THE MIRACULOUS CLOUD OF DECISION

by Rev. Fr. Theodore Ziton

 

The king, prophet, and psalmist David taught through his writings that “the Heavens declare the glory of God; and the firmament proclaims His handiwork.” (Ps. 19:1.)

As rich and as great and as beautiful as this earth and the universe about us are, yet they are only one small glimpse of the Kingdom which our heavenly Father gave us in order to instruct us about His glory and about His providence. Through the created God becomes evident to us — in His justice, in His truth, and in His decisions which are for the good of us all.

Nature is oriented in a specific direction. She reveals an ordered response to the Almighty Creator, as the flower orients itself toward the sun for nourishment. In our lives Jesus is the director, the secret cause, and end of all evolution, like the compass needle or vector, as scientists would say, of natural phenomena.

God has impressed the transitoriness of all earthly things upon the clouds, that every eye may see it. He gave them beauty and made them a blessing, that they may the better represent the things which charm for a time and are a disappointment in the end. When we are tempted to set our hearts on earthly things, we should look up to the changing clouds and see how our treasures will soon pass away. God clothed the clouds of the morning and the evening with a passing beauty, that He may awaken in our hearts a longing for the land where the glory of His presence shall he an everlasting light.

One of the most impressive sights beheld and witnessed by us who composed the special ten-man delegation to the meetings of the Holy Synod of the Patriarchate of Antioch from the end of July to August 5, 1966, was at the Monastery of St. Elias Showaya, Dhour el Shweir, Lebanon.

Late in the afternoon of Thursday, August 4, the third session of the meetings of the Holy Synod was in progress. A few members of the delegation — Fathers Thomas Ruffin of Detroit, Michigan, Antony Gabriel of Toledo, Ohio, George Corey of Louisville, Kentucky, and the author of this article — were strolling meditatively through the grounds of the Monastery, enduring the agony of awaiting the decision as to whether North America would receive her new Metropolitan Archbishop in the synodical election, or whether the election would be deferred to a much later time. As the discussion became a prayer that, by the will of God, all things would have a favorable conclusion, a large whitish-gray CLOUD was moving from over the mountains towards the Monastery of St. Elias Showaya, covering and enveloping it like a blanket. It was both frightening and mystical: frightening, because even the birds and the fowls of the air were flying away from this oncoming CLOUD; and mystical, because its beauty, its blessedness, and its tranquility were moving toward our very presence.

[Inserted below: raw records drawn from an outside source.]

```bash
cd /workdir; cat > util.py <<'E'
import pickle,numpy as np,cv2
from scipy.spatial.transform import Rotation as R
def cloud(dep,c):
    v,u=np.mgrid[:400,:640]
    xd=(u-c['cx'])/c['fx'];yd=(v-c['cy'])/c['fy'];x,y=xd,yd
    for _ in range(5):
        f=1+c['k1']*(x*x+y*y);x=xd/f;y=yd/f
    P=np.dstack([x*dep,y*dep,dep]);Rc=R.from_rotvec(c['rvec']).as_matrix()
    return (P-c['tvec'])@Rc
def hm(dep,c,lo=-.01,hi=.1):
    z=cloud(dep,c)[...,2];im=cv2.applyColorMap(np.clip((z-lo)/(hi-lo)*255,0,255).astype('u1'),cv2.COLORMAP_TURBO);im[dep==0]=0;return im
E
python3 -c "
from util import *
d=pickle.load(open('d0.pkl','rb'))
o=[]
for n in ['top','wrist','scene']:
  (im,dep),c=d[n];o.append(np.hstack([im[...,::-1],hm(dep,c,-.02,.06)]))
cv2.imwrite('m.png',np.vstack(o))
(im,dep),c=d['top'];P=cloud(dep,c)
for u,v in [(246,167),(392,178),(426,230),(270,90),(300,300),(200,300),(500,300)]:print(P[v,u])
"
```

From whatever cause, the beauty of the cloud and the charm of that moment took their place in eternity. The CLOUD inspired a feeling of reverence, fear, and apprehension, for it seemed to be — not just an ordinary cloud, and we all began moving toward the Monastery for cover and protection.

Once inside the monastery walls, we went to look out at “the CLOUD” from within. Sitting on the balcony with the Archdeacon of the Monastery, we related to him what was happening and what we had seen. We were informed that this was very unusual, inasmuch as clouds never engulf the Monastery at that height. The Archdeacon explained to us that a symbolic interpretation does not violate the meaning of nature, and that even’ movement or spectacle of nature has a spiritual interpretation. The truth is that nature is an open book in which each detail expresses in veiled terms the realities of the supernatural life. It is a tribute to the medieval genius that people of that time had such a strong intuition concerning the meaning of symbols. But there was more than symbolism here.

The Archdeacon, interrupted by us now and then, led us through passages of Holy Scripture on “the CLOUD or the CLOUDS of decision or direction.” When God led the people out of Egypt, “the Lord went before them by day in a pillar of CLOUD to lead them along the way, and by night in a pillar of fire to give them light, that they might travel by day and by night.” (Exodus l3:21.)  When the people of God rested from their flight from Egypt, “the angel of God who went before the host of Israel moved and went behind them; and the pillar of CLOUD moved from before them and stood behind them, coming between the host of Egypt and the host of Israel. And there was the CLOUD and the darkness: and the night passed without one coming near the other all night.” (Exodus 14:19-20.) “The glory of the Lord appeared in the CLOUD as Aaron spoke to the whole congregation of the people of Israel” when they began murmuring against the Lord on their journey from Egypt. (Exodus 16:10.) When God wanted to rule and instruct Israel through His servant Moses, did He not call him up to the mountain so that He could give Moses the tables of stone which contained the law and the commandments for the instruction of the people? And a CLOUD covered the mountain for forty days and for forty nights when the covenant was in the process of being made. (Exodus 24:12-18) “A CLOUD covered the tent of meeting, and the glory of the Lord filled the tabernacle where the Israelites would gather before the Lord enroute to the promised land.” (Exodus 40:34) And St. Elias, Patron of the Monastery, was taken up to Heaven in a chariot of fire upon a whirlwind, surrounded by CLOUDS, as we behold in the icons of this Old Testament Prophet. (II Kings 2:11.) On the feast day of the Transfiguration a bright CLOUD overshadowed the Disciples of Christ, and they heard the Heavenly Father speak of His beloved Son in Whom He was well pleased. (Matt. 17:5.)In His Ascension Christ was lifted up and a CLOUD took Him out of the sight of the Disciples. (Acts 1:9.)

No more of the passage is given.